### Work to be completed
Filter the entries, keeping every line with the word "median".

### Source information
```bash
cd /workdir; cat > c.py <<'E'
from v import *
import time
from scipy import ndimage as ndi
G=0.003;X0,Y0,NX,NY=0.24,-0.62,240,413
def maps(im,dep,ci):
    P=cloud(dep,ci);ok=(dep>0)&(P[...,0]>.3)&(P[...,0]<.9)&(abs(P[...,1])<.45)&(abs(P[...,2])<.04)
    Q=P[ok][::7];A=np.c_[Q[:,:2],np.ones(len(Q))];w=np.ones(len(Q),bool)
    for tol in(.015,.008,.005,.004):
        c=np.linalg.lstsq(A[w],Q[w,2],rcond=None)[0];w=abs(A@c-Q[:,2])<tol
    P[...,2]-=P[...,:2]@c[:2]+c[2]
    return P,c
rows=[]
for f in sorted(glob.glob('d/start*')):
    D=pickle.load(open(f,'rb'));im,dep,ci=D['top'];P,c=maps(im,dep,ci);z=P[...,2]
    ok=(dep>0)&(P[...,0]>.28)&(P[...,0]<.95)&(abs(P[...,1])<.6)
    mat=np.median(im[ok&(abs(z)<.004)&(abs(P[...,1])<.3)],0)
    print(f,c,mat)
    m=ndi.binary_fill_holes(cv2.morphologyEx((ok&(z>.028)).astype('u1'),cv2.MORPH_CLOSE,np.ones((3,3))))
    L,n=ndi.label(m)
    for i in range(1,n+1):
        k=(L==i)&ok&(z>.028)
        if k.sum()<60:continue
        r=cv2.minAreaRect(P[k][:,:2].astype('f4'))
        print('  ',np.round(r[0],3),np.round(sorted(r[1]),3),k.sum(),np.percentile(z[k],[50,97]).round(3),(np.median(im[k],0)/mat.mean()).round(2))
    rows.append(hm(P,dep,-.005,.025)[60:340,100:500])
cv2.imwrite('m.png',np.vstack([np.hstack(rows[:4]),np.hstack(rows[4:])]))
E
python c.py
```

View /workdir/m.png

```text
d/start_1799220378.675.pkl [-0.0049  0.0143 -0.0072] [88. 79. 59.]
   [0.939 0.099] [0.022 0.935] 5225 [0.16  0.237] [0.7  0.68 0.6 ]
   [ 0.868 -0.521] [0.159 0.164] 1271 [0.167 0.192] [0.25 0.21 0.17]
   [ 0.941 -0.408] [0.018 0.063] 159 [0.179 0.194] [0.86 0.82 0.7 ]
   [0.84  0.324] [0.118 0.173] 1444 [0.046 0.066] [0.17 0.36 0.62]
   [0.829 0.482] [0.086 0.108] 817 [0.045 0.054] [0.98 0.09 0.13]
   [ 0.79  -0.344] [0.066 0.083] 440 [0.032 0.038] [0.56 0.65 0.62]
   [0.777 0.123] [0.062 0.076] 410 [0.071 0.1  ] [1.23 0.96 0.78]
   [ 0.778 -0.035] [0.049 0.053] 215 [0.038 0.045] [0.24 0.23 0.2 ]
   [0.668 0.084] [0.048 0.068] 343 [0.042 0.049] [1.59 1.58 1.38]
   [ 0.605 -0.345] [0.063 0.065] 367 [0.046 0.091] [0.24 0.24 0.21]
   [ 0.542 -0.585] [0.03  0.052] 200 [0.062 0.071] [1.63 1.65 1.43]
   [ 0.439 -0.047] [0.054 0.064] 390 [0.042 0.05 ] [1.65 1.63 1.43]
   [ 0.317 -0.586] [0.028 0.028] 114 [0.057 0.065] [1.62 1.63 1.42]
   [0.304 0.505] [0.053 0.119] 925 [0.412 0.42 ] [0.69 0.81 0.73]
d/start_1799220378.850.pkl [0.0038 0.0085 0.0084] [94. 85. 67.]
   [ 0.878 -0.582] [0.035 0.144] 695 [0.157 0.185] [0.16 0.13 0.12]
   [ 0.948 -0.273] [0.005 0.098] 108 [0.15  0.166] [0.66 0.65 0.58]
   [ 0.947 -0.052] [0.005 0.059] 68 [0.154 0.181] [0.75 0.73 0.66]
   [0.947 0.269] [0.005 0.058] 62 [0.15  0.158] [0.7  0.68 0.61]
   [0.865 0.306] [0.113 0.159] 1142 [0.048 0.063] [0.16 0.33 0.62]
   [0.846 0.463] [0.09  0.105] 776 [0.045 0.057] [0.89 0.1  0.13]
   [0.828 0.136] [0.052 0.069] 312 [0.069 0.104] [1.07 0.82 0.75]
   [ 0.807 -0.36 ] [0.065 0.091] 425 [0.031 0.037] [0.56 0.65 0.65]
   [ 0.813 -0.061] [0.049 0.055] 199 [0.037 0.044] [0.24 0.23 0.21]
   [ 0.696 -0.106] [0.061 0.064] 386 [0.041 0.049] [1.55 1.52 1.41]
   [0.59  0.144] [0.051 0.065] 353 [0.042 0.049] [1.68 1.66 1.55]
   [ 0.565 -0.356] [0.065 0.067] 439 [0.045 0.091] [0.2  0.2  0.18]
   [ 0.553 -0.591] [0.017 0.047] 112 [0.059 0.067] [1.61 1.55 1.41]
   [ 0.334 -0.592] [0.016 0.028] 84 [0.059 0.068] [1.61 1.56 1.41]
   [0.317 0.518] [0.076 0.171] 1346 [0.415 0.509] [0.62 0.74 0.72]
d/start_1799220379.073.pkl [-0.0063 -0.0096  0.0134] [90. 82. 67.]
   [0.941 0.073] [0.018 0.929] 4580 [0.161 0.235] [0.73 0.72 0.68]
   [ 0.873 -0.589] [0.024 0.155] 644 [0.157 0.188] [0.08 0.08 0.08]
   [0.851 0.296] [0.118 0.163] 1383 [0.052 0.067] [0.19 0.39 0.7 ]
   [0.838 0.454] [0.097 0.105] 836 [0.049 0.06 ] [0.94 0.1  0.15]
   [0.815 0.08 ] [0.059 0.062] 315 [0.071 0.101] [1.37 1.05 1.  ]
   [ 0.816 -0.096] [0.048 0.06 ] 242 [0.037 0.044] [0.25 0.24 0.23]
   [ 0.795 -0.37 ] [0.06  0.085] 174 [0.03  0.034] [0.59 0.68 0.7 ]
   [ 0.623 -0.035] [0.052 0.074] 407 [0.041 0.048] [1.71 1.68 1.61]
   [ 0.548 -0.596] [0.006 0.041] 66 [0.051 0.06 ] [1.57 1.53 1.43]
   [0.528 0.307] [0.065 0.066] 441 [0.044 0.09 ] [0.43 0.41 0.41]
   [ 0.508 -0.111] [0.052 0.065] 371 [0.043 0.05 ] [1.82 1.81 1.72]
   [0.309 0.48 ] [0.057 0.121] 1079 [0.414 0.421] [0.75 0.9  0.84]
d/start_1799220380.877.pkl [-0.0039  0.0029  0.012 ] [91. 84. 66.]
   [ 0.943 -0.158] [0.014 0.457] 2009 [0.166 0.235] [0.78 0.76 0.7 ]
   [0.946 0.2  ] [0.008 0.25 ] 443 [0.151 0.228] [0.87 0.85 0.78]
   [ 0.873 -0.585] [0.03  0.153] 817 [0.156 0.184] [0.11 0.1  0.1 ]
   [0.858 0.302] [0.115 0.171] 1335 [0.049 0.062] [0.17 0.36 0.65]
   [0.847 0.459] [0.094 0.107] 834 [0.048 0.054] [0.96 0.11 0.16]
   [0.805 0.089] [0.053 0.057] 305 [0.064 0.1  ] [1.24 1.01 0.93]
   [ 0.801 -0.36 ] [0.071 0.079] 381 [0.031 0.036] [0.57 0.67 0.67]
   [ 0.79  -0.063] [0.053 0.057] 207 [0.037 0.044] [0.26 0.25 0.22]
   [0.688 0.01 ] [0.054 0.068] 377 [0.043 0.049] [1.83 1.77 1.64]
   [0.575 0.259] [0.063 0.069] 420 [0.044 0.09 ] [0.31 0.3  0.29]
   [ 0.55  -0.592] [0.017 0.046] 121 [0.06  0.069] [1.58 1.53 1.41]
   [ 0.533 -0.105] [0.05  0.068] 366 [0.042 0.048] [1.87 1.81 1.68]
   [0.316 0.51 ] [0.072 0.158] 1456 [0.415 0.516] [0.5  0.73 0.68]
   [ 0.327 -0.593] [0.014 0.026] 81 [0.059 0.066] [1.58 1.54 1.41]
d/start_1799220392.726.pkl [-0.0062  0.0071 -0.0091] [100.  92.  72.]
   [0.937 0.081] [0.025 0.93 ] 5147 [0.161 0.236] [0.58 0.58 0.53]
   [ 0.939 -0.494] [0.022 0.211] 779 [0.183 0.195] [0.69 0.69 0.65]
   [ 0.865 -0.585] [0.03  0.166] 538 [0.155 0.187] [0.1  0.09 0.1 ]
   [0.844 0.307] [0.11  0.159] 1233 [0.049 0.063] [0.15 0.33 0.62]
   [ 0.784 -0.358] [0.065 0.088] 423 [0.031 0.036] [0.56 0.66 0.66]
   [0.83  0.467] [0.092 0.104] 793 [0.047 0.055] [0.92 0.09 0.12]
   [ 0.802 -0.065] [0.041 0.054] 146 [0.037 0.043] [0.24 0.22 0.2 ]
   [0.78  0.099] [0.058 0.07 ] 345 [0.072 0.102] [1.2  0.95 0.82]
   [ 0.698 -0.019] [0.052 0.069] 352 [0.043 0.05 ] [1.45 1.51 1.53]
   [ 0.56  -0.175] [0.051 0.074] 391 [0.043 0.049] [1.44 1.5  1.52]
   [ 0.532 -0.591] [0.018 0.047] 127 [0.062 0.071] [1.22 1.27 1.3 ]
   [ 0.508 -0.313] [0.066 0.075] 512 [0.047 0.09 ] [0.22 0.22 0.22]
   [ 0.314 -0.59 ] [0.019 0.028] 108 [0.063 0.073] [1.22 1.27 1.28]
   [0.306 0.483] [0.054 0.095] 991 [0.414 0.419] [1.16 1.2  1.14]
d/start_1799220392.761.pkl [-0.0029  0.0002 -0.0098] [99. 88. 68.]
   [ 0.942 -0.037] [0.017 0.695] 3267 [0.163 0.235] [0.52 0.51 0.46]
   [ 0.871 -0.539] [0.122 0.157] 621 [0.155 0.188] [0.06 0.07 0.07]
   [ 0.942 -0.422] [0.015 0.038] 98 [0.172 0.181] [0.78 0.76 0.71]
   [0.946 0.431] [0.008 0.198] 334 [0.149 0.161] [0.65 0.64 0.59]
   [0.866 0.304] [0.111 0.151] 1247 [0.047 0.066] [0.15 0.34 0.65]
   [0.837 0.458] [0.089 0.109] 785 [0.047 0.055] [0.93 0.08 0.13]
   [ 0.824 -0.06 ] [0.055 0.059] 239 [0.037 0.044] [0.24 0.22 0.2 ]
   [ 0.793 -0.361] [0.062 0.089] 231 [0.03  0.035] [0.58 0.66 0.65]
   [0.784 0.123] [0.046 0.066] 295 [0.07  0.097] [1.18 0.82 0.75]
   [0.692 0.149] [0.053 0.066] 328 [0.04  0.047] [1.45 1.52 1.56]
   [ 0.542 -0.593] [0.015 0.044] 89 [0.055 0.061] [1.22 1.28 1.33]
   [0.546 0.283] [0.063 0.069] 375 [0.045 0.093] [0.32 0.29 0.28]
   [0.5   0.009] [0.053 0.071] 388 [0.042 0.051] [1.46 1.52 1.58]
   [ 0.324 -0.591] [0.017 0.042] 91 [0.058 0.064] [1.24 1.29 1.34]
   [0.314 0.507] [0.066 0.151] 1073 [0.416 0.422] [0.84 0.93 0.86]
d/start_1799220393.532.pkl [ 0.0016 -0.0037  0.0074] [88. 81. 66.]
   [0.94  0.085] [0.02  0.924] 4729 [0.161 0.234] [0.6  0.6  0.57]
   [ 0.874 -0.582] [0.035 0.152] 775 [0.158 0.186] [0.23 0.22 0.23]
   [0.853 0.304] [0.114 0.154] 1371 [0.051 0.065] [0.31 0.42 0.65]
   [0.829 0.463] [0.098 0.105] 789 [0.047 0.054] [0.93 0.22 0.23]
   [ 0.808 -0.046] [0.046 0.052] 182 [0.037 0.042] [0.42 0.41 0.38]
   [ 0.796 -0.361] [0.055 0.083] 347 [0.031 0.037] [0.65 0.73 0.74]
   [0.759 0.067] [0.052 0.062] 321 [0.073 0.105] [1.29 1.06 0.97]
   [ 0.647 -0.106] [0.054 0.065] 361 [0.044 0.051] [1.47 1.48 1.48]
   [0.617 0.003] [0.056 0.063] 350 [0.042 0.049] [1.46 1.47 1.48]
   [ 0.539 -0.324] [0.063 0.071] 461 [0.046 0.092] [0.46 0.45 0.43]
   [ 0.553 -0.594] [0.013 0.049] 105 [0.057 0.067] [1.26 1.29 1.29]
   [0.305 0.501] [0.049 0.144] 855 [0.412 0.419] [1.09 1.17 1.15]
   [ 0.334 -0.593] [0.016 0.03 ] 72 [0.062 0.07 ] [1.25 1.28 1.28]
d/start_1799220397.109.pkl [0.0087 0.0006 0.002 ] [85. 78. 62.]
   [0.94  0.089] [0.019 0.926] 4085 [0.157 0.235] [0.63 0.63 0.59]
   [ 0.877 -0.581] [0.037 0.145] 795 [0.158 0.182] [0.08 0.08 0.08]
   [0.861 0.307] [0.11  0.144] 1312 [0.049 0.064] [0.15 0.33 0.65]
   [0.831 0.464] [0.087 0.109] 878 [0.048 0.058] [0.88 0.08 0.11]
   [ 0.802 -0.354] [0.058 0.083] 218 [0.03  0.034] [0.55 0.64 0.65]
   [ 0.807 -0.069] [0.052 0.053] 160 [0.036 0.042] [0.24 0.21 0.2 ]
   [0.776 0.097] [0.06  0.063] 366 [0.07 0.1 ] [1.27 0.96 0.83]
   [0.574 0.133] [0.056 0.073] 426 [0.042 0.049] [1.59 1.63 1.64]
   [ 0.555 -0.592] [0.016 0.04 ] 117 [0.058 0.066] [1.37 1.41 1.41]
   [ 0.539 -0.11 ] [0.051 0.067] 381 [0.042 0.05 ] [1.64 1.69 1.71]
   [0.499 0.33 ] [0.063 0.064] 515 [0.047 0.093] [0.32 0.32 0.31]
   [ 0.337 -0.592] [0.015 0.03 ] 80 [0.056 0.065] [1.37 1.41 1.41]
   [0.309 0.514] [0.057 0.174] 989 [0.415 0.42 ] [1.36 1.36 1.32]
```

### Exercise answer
    mat=np.median(im[ok&(abs(z)<.004)&(abs(P[...,1])<.3)],0)
        print('  ',np.round(r[0],3),np.round(sorted(r[1]),3),k.sum(),np.percentile(z[k],[50,97]).round(3),(np.median(im[k],0)/mat.mean()).round(2))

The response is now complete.